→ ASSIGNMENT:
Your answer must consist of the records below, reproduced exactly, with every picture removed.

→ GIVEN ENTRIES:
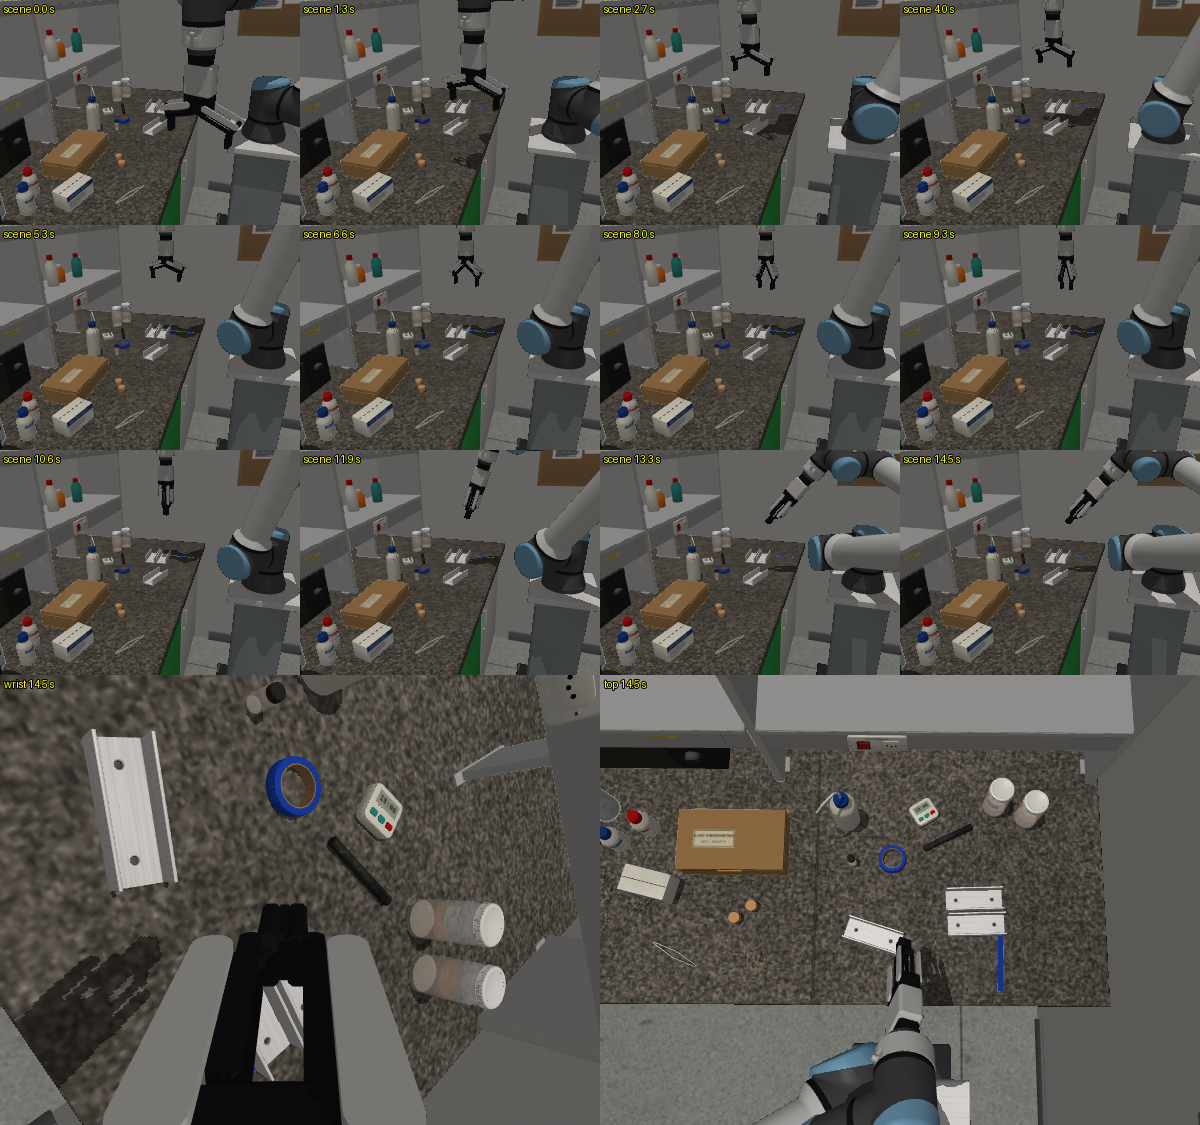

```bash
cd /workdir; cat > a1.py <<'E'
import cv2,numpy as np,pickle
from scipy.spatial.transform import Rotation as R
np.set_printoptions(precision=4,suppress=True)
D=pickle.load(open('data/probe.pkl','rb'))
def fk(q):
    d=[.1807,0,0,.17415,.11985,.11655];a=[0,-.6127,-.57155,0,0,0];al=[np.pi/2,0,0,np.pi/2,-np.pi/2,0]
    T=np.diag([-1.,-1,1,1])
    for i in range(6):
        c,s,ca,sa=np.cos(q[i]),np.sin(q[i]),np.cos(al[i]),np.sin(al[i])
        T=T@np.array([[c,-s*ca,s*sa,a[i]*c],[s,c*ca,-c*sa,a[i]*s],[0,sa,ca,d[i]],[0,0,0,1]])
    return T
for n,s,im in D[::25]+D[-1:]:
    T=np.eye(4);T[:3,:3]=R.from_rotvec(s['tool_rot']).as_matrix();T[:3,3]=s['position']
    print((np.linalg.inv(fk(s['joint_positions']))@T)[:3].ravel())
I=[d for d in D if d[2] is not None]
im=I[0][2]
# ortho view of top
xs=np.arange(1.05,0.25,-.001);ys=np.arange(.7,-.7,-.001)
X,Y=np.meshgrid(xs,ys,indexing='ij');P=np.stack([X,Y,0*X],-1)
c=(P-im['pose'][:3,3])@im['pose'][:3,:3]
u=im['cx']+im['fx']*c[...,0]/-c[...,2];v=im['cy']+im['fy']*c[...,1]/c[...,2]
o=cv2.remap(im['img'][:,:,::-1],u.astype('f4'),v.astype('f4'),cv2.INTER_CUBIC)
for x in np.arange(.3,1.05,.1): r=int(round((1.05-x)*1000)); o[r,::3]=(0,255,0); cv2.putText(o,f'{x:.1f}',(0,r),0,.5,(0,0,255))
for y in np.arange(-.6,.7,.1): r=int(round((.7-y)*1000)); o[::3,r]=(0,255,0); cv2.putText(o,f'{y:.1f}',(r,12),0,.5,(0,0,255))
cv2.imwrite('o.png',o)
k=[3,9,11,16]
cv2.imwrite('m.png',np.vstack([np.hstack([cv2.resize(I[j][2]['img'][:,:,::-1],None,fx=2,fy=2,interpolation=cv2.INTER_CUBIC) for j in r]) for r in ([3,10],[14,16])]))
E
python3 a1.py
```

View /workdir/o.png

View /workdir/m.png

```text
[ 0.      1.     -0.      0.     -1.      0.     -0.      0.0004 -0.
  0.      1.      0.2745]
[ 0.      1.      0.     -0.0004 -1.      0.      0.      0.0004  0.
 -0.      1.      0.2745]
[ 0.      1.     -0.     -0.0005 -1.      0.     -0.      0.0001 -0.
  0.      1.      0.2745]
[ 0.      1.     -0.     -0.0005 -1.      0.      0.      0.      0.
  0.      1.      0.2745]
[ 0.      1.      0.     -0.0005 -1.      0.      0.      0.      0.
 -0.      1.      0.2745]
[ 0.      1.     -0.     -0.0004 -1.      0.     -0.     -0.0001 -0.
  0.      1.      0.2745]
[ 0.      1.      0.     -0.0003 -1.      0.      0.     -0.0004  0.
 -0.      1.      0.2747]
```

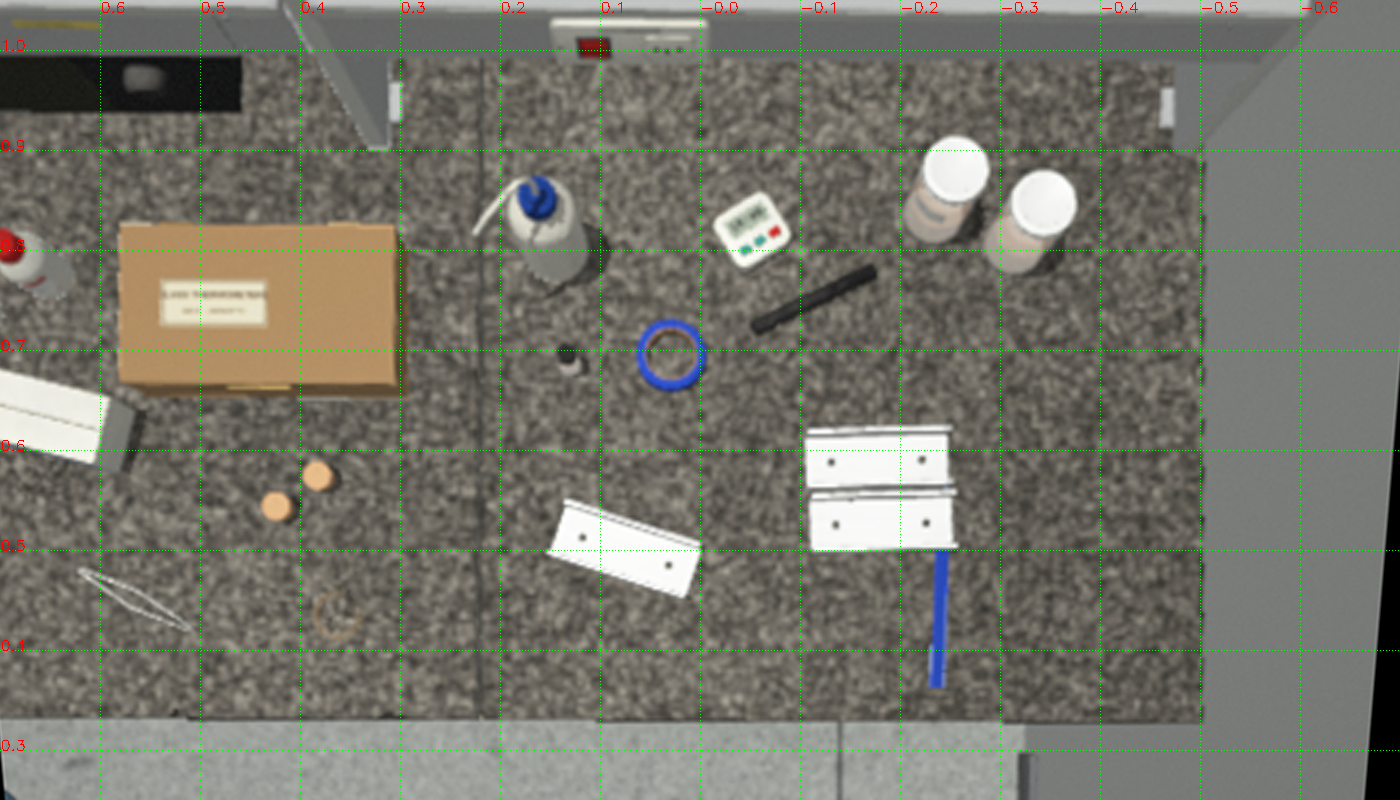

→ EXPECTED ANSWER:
```bash
cd /workdir; cat > a1.py <<'E'
import cv2,numpy as np,pickle
from scipy.spatial.transform import Rotation as R
np.set_printoptions(precision=4,suppress=True)
D=pickle.load(open('data/probe.pkl','rb'))
def fk(q):
    d=[.1807,0,0,.17415,.11985,.11655];a=[0,-.6127,-.57155,0,0,0];al=[np.pi/2,0,0,np.pi/2,-np.pi/2,0]
    T=np.diag([-1.,-1,1,1])
    for i in range(6):
        c,s,ca,sa=np.cos(q[i]),np.sin(q[i]),np.cos(al[i]),np.sin(al[i])
        T=T@np.array([[c,-s*ca,s*sa,a[i]*c],[s,c*ca,-c*sa,a[i]*s],[0,sa,ca,d[i]],[0,0,0,1]])
    return T
for n,s,im in D[::25]+D[-1:]:
    T=np.eye(4);T[:3,:3]=R.from_rotvec(s['tool_rot']).as_matrix();T[:3,3]=s['position']
    print((np.linalg.inv(fk(s['joint_positions']))@T)[:3].ravel())
I=[d for d in D if d[2] is not None]
im=I[0][2]
# ortho view of top
xs=np.arange(1.05,0.25,-.001);ys=np.arange(.7,-.7,-.001)
X,Y=np.meshgrid(xs,ys,indexing='ij');P=np.stack([X,Y,0*X],-1)
c=(P-im['pose'][:3,3])@im['pose'][:3,:3]
u=im['cx']+im['fx']*c[...,0]/-c[...,2];v=im['cy']+im['fy']*c[...,1]/c[...,2]
o=cv2.remap(im['img'][:,:,::-1],u.astype('f4'),v.astype('f4'),cv2.INTER_CUBIC)
for x in np.arange(.3,1.05,.1): r=int(round((1.05-x)*1000)); o[r,::3]=(0,255,0); cv2.putText(o,f'{x:.1f}',(0,r),0,.5,(0,0,255))
for y in np.arange(-.6,.7,.1): r=int(round((.7-y)*1000)); o[::3,r]=(0,255,0); cv2.putText(o,f'{y:.1f}',(r,12),0,.5,(0,0,255))
cv2.imwrite('o.png',o)
k=[3,9,11,16]
cv2.imwrite('m.png',np.vstack([np.hstack([cv2.resize(I[j][2]['img'][:,:,::-1],None,fx=2,fy=2,interpolation=cv2.INTER_CUBIC) for j in r]) for r in ([3,10],[14,16])]))
E
python3 a1.py
```

View /workdir/o.png

View /workdir/m.png

```text
[ 0.      1.     -0.      0.     -1.      0.     -0.      0.0004 -0.
  0.      1.      0.2745]
[ 0.      1.      0.     -0.0004 -1.      0.      0.      0.0004  0.
 -0.      1.      0.2745]
[ 0.      1.     -0.     -0.0005 -1.      0.     -0.      0.0001 -0.
  0.      1.      0.2745]
[ 0.      1.     -0.     -0.0005 -1.      0.      0.      0.      0.
  0.      1.      0.2745]
[ 0.      1.      0.     -0.0005 -1.      0.      0.      0.      0.
 -0.      1.      0.2745]
[ 0.      1.     -0.     -0.0004 -1.      0.     -0.     -0.0001 -0.
  0.      1.      0.2745]
[ 0.      1.      0.     -0.0003 -1.      0.      0.     -0.0004  0.
 -0.      1.      0.2747]
```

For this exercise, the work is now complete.